Bu paradoksal durumun gerisinde ise kriz var. İçerideki ve genel olarak dünyadaki kriz, seçim konjonktürüne de girilmişken, hem toplumda biriken öfkeyi ve düzenin kırılganlıklarını artırıyor hem de aktörleri kimi zaman birbiriyle çelişen konum alışlara mahkûm ediyor. Bu yüzden hem elektrik faturasını ödememe eylemi yapılıyor hem halka aynısını yapmama çağrısında bulunuluyor, hem neoliberalizmin sonundan bahsediliyor hem de “elektrik şirketleri kamulaştırılacak” denemiyor, İstanbul Belediyesi “bizi batıracaklar” diye halkı ulaşım zammının arkasında durmaya çağırırken, CHP Gençlik Kolları üniversite öğrencileri bayramda ailelerinin yanına gidebilsin diye “askıda bilet” kampanyası başlatıyor.

Altılı masanın kırılganlığı da bu durumu besliyor.  İnsanların açlıkla sınandığı günlerde altılı masa toplantısından çıkan metne, krize çare olarak “merkez bankasının bağımsızlığı” gibi neoliberalizmin amentüsünü oluşturan ilkelerden biri yazılıyor, Babacan “devlet bardak üretir mi” ezberini tekrar ediyor, Telekom özelleştirmesine sahip çıkıyor, hal böyle olunca da halkın önüne düzenin kendi sınırları içerisinde dahi bir yol haritası, bir çözüm reçetesi konulamıyor.

Ekonomik krizin derinleşmesinden göçmenlere/sığınmacılara yönelik öfkenin yeni bir faşizmi güçlendirmesine, iktidarın Gezi davasıyla halka gösterdiği sopadan altılı masanın kendi iç çelişkilerine, düzen muhalefetinin toplumu sokaktan uzak tutmaya dayalı sandık fetişizmiyle, öfkesini soğurmak için yine de bir şeyler yapma gerekliliği arasındaki hassas dengeye, sınır ötesi operasyonlardan ve HDP’nin kapatılmasından bu minval üzere gidilecek bir seçime uzanan bir genişlikte, Türkiye siyaseten son düzlüğe, ciddi kırılmaların yaşanabileceği bir “sezon finali”ne girmiş bulunuyor.

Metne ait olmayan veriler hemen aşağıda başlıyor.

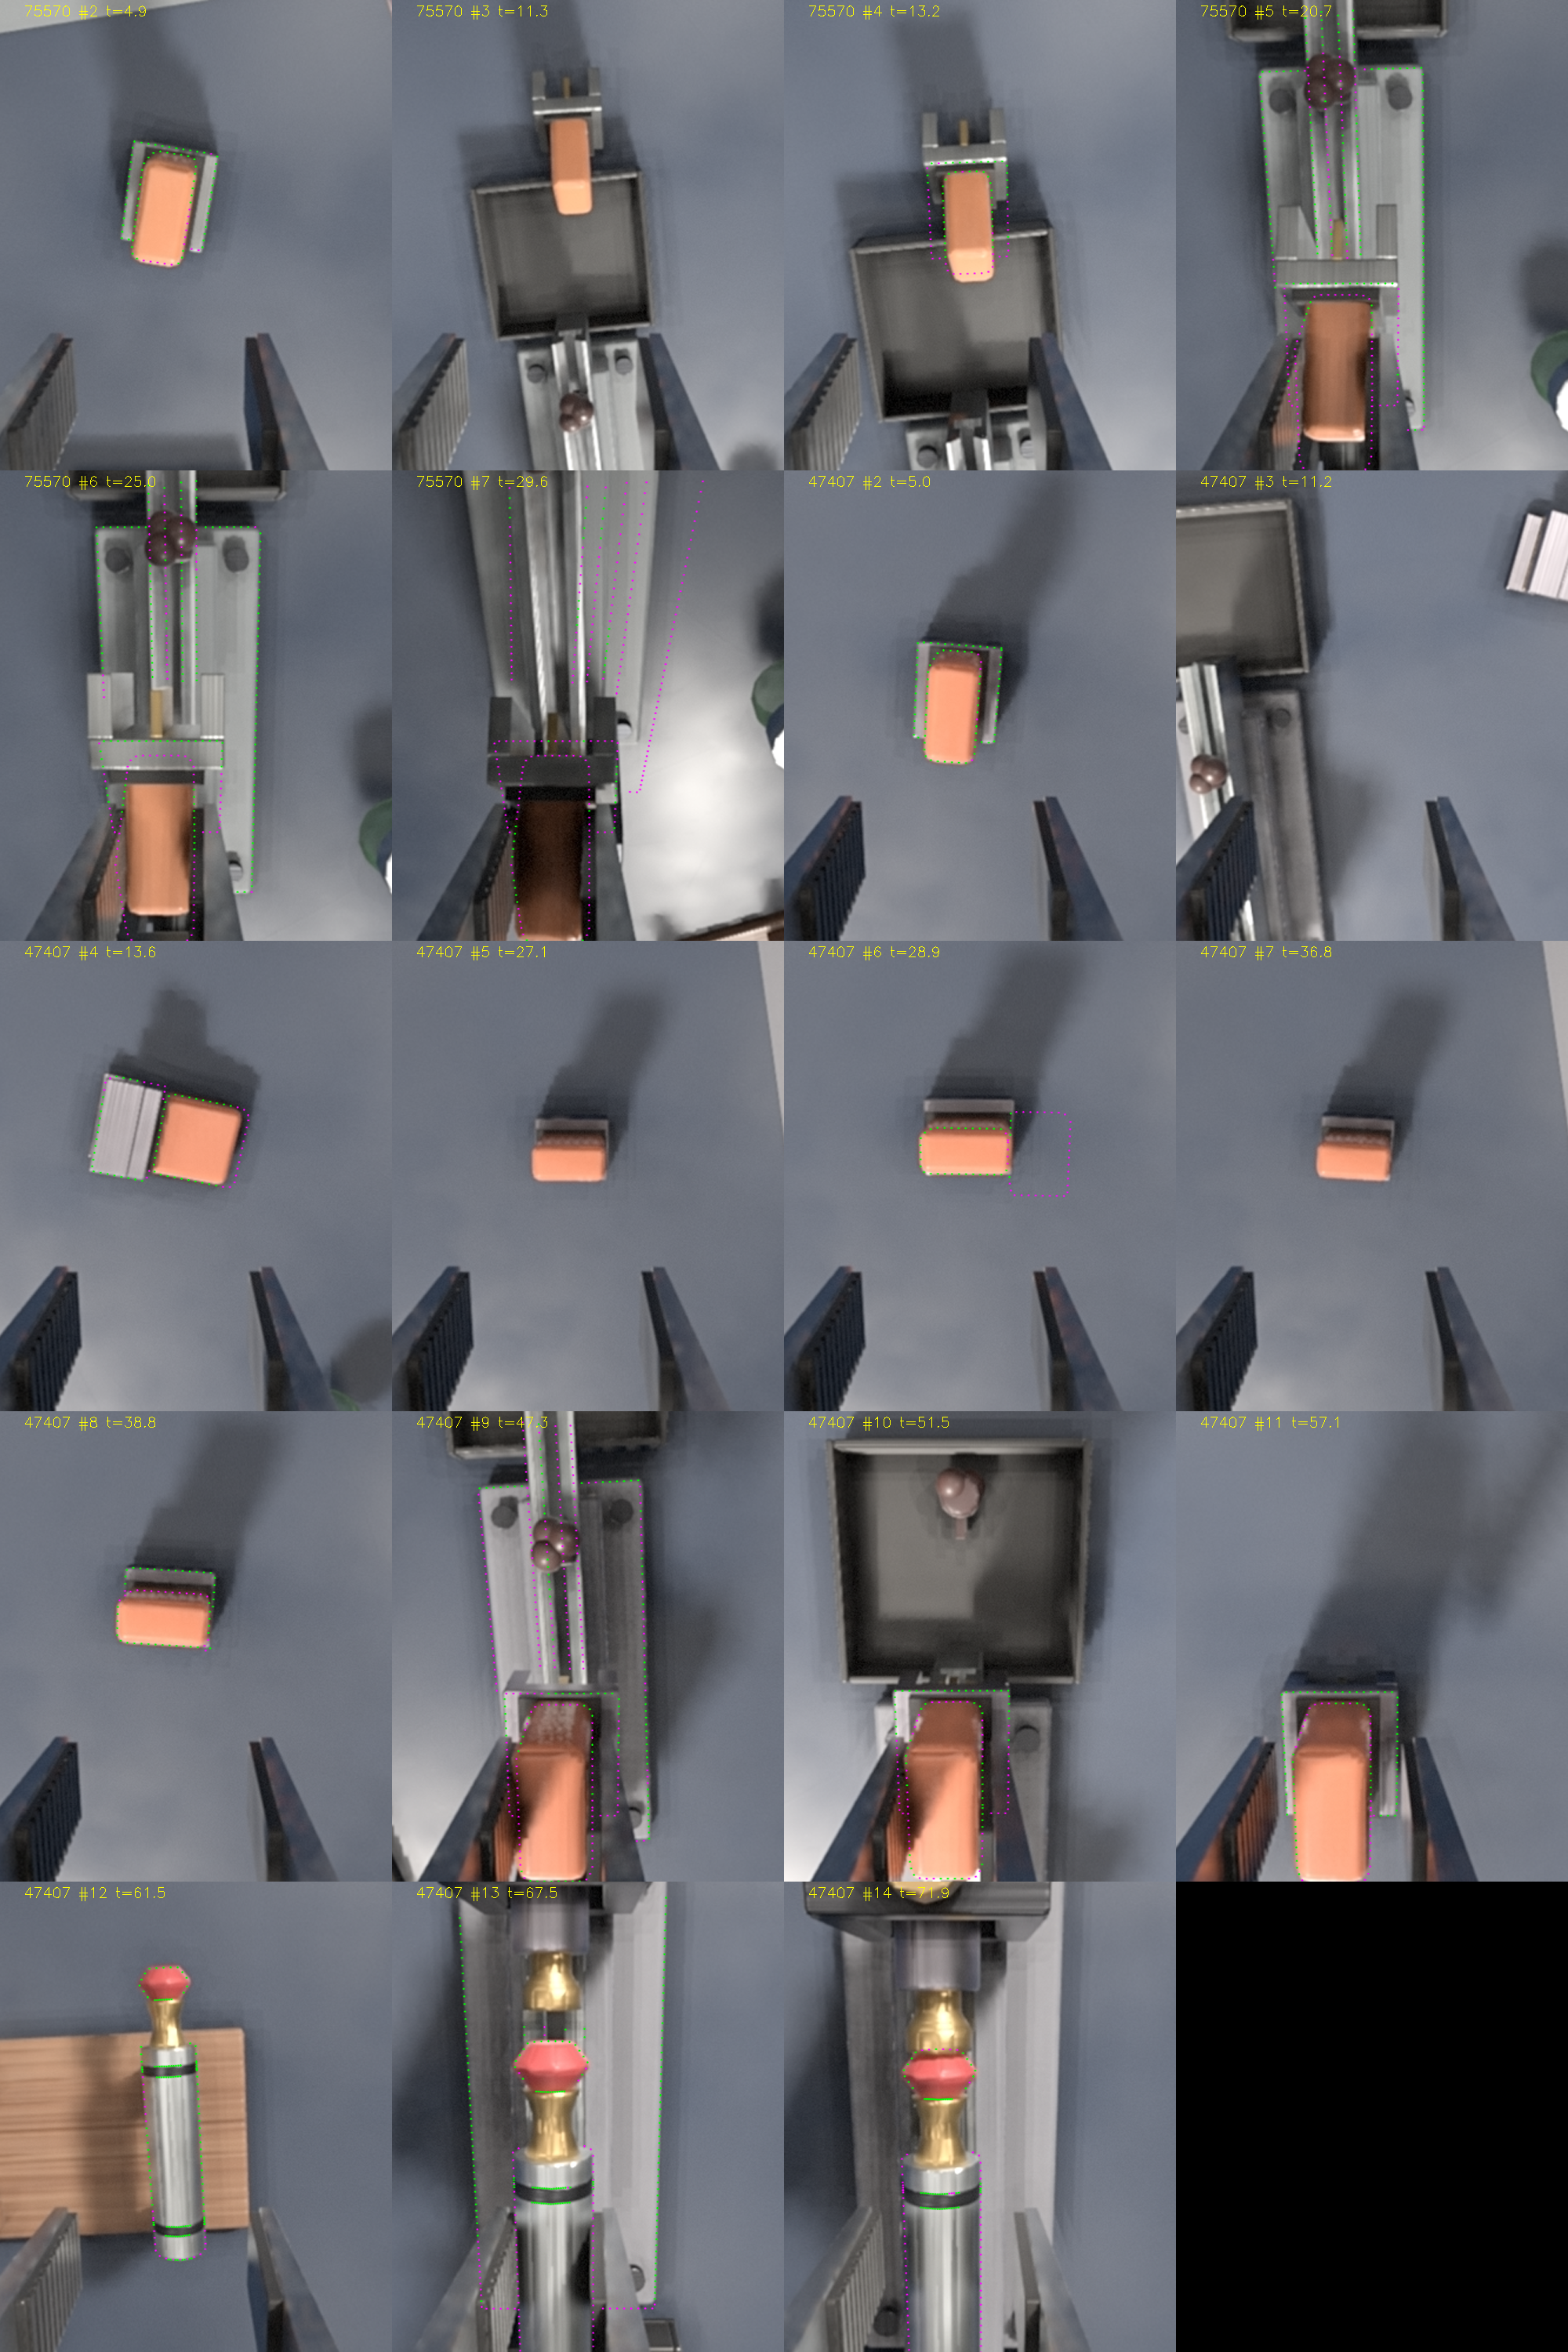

Ve anlaşılıyor ki siyaset bir yandan çok net bir şekilde sağa çekerken, topluma sol birtakım söylemlerle gidilmesi düzenin aktörleri için bir tür zorunluluk haline geliyor, ülkenin içinde bulunduğu durum düzeni bu tür bir üçkâğıtçılığa mahkûm hale getiriyor.

İşte bu noktada, “imkânsız görünen düşüncelerin zamanı gelmiştir” sözünü gerçek anlamına kavuşturmak, imkansız, ütopik, “şimdi sırası değil” denilen şeyi, yani sosyalizm fikrini ete kemiğe büründürmek, kitleselleştirmek, toplumsallaştırmak gerekiyor; çünkü Türkiye’nin bunun dışında bir kurtuluş seçeneği bulunmuyor.